Never did say doom, my dude. I actually said "civil wars, wars between nations, civil unrest". I'd add to that things like an advancement of tyranny, where shitty leaders get elected and republican ideals get eroded. Trump is a pretty great example (not knocking him) of someone who by no means should be president (under the order as we've understood it for decades), but the issue of immigration and the reaction it is generating in the natives was enough to upend the scales and lead to a wildcard president. Who now helms the most fearsome power in the world. Again I'm not knocking him, but his election has created a great deal of instability at home and abroad.

Anyway. I didn't say doom. I said severe problems for folks like us that might take a long, long time to unravel, and in the event of major warfare and/or a serious change to fertility somewhere very important, might knock on to correct the population substantially. Any major breakdown of the post-industrial world is gonna kill tens if not hundreds of millions. Maybe more. That isn't doom but it's fucking bad news for everyone of a kind we haven't seen in a long time.

What's so good about 1991

Come on man.

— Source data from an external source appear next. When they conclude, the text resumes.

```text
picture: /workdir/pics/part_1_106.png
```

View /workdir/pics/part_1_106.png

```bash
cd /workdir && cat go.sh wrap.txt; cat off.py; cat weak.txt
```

What really important thing happened in 1991 that drastically altered the world's balance of power and saw the conclusion of a decades-long standoff between people with thousands of nuclear weapons between them.

So fuck the name "Doomsday Clock" call it a "Humans Getting Back to Fighting Each Other Again Clock Because This is the Episode We've Seen 1,000 Times Before Clock"

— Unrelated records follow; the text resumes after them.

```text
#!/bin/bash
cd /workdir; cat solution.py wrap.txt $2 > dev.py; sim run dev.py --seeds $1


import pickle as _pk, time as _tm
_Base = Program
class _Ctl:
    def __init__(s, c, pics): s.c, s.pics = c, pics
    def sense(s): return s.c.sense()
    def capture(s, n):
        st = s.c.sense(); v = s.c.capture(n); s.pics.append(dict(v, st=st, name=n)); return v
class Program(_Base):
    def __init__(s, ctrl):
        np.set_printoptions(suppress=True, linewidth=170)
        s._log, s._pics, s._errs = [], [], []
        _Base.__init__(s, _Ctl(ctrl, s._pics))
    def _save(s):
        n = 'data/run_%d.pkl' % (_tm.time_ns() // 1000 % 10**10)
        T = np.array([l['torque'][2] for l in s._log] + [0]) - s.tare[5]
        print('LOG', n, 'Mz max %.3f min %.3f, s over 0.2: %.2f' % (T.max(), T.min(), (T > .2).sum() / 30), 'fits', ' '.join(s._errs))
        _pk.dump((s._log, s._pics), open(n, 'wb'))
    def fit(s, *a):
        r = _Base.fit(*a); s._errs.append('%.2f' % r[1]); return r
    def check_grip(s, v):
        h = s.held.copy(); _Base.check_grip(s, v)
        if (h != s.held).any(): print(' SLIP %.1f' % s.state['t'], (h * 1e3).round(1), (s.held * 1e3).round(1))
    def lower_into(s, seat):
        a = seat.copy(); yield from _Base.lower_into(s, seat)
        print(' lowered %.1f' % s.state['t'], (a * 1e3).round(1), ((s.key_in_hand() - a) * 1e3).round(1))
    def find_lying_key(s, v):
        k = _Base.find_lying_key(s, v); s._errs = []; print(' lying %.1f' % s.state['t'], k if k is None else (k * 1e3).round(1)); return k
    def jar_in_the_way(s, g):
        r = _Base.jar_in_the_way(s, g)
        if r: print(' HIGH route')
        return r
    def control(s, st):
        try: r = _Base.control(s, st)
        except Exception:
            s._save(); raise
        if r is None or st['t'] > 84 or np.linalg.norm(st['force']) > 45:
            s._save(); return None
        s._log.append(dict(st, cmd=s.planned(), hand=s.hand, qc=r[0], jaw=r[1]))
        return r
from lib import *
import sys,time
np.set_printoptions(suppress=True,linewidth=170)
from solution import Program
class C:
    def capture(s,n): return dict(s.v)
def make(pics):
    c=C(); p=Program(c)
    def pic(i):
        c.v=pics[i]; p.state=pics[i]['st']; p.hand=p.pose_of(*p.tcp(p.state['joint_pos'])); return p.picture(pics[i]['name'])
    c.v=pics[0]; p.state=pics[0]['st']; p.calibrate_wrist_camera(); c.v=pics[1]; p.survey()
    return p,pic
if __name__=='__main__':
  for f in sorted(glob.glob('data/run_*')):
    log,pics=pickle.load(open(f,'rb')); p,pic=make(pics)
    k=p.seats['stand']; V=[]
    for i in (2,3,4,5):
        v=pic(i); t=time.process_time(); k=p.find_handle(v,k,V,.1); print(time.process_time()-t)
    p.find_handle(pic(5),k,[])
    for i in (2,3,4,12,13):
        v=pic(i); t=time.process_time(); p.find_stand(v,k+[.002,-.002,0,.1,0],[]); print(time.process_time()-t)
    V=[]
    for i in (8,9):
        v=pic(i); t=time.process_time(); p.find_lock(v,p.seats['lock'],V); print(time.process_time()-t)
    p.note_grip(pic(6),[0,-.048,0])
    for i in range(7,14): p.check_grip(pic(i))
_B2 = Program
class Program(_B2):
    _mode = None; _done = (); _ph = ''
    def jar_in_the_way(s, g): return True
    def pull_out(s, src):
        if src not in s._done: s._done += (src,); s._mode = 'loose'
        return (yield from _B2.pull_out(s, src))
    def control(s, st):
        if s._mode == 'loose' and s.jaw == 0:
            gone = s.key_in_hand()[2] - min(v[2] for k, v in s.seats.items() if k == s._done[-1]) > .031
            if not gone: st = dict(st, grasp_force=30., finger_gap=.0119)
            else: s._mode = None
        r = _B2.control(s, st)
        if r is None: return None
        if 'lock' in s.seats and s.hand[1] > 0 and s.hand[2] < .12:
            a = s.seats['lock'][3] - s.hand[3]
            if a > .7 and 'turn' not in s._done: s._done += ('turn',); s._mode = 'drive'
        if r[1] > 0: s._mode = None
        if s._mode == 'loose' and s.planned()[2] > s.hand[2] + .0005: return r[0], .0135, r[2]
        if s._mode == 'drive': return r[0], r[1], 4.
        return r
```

Soviet union fell apart and new russian economy was almost non existent. there was nobody to challenge usa in any kind of way (let alone in a nuclear war), so in the big picture, everything was peaceful

i was born :)

>If this is all it takes to "end civilization" then we must not have created much of it

I think you're greatly underestimating the effects of climate change. When the Earth was 2 degrees colder, what is now New York City was being formed by glaciers.

Veeky Forums everybody!

Climate change will destroy civilization as we know it. Yes, humans will survive but it will be in smaller groups who have to provide themselves with food, clothing, etc. No more huge cities with goods being transported in from all over the world.

>end of globalism and consumerism
fucking good

yeah fuck consumerism!

sent from my iphone

America won the cold war. The doomsday clock actually just measures how fucked people think America is.

And why the fuck not? Do cities not currently exist in extremely cold areas? Are you unaware of modern technology and capability?

We have cities in places with an average temp of 130 fucking degrees, you are all sensationalist morons

It will be gradual and we will adapt and move as need be, it's not going to be a shock wall of waves like the Day After Tomorrow

A smaller country like France could still unleash something like 200+ nuclear warheads with subs alone, that's hardly nothing.
Especially since second strike will likely target mainly large cities.
Would you consider entire destruction of the enemy at the cost of your 10 most populated cities an acceptable bargain? I bet most countries hopefully don't.